Their findings appear in Monday's Archives of Internal Medicine.
They found more than 50,000 cancers among the participants, who were between the ages of 50 and 71 when the study started in the mid-1990s and who were followed for an average of seven years.
A high calcium intake was associated with a lower risk of colorectal and other cancers of the digestive system, the researchers found.
The effect was particularly strong among women. Those in the top one-fifth for consuming calcium (1,881 milligrams per day) had a 23 per cent lower risk than those in the bottom one-fifth (494 milligrams per day).
The one-fifth of men who consumed the most calcium through food and supplements (about 1,530 milligrams per day) had a 16 per cent lower risk of the digestive types of cancer than the one-fifth who consumed the least (526 milligrams per day).
The risk reduction peaked at about 1,300 milligrams, and anything greater than that didn't seem to make any more difference.
Adults can get the recommended amount of calcium from drinking four cups of milk or calcium-fortified orange juice.

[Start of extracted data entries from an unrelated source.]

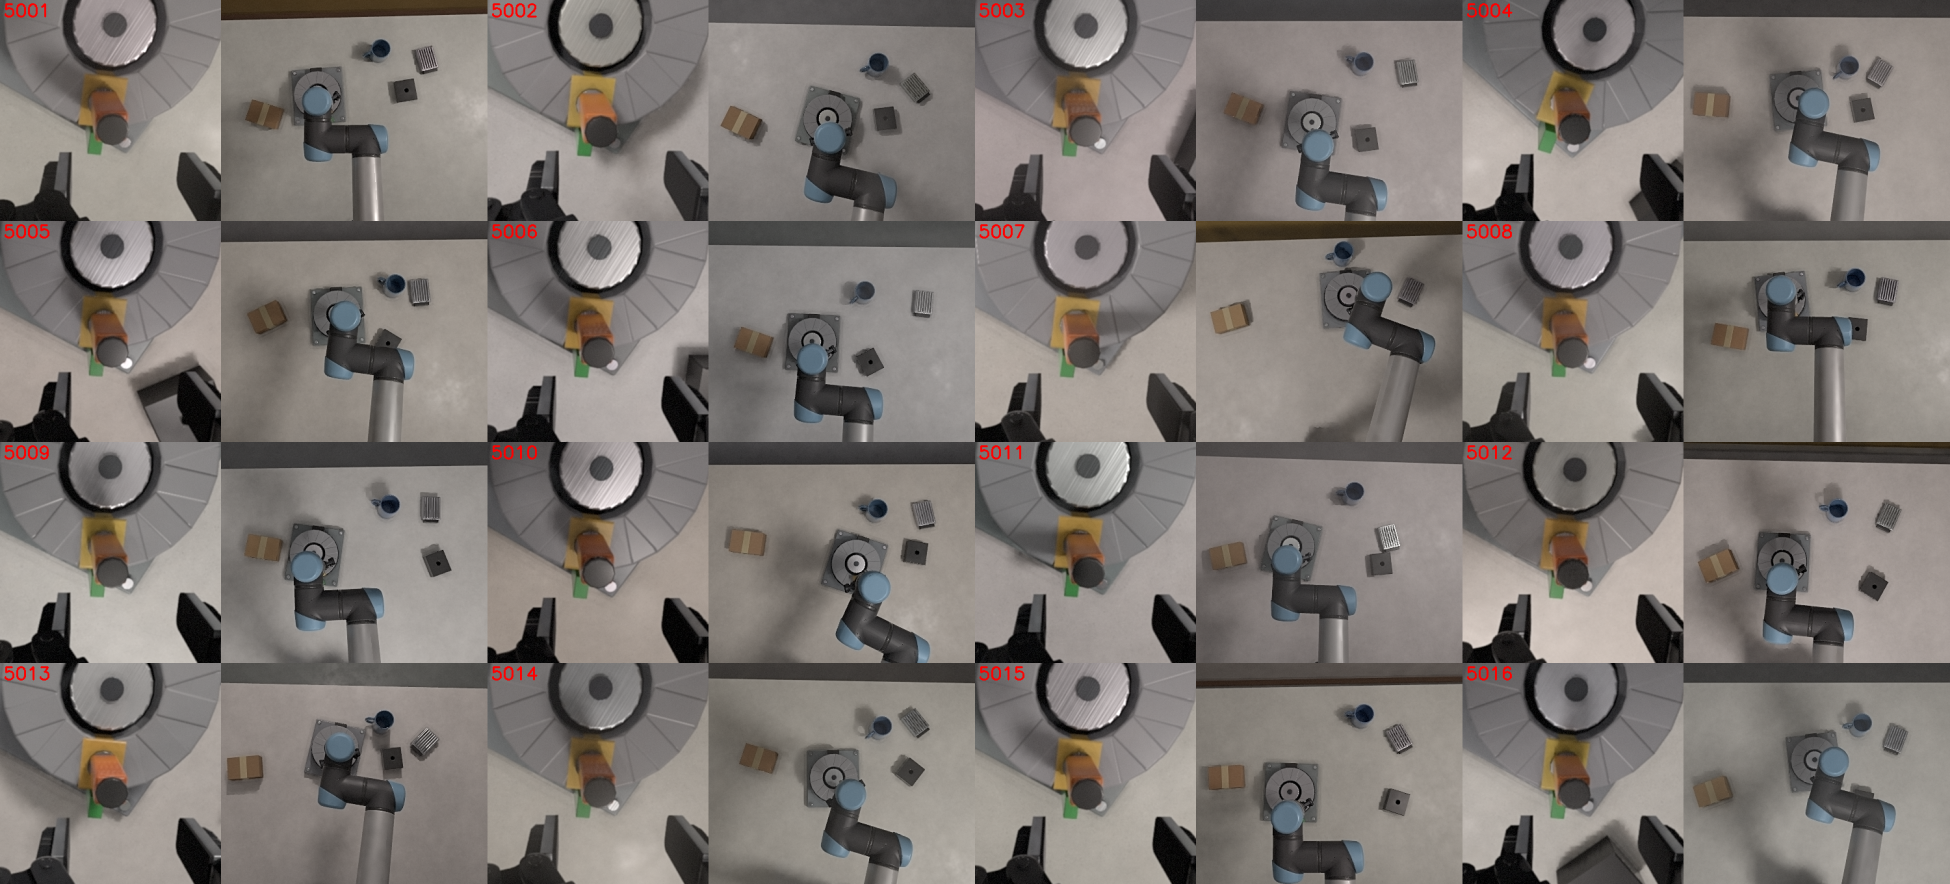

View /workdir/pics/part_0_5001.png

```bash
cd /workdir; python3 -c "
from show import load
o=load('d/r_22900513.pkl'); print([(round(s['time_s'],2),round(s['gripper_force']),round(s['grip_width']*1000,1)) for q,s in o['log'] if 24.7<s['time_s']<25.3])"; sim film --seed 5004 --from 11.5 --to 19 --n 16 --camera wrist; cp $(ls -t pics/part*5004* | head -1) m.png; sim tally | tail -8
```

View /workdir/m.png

Calcium and dairy food intake was not found to affect the incidence of prostate cancer, breast cancer or cancer in any other system besides the digestive system.
The study's authors called for more research to confirm the findings.
The study provides evidence that calcium might help keep cells from becoming cancerous, said University of North Carolina nutrition expert John Anderson, who was not involved in the study.
Research has shown that calcium might help reduce abnormal growth and induce normal turnover among cells in the gastrointestinal tract.
Participants who ate the most calcium tended to be healthier overall than the others.
The results were impressive, but participants might have been healthier and wealthier than the average U.S. population, so it's not clear whether the results apply more widely, said Patricia Sheean, a preventive medicine instructor at Northwestern University.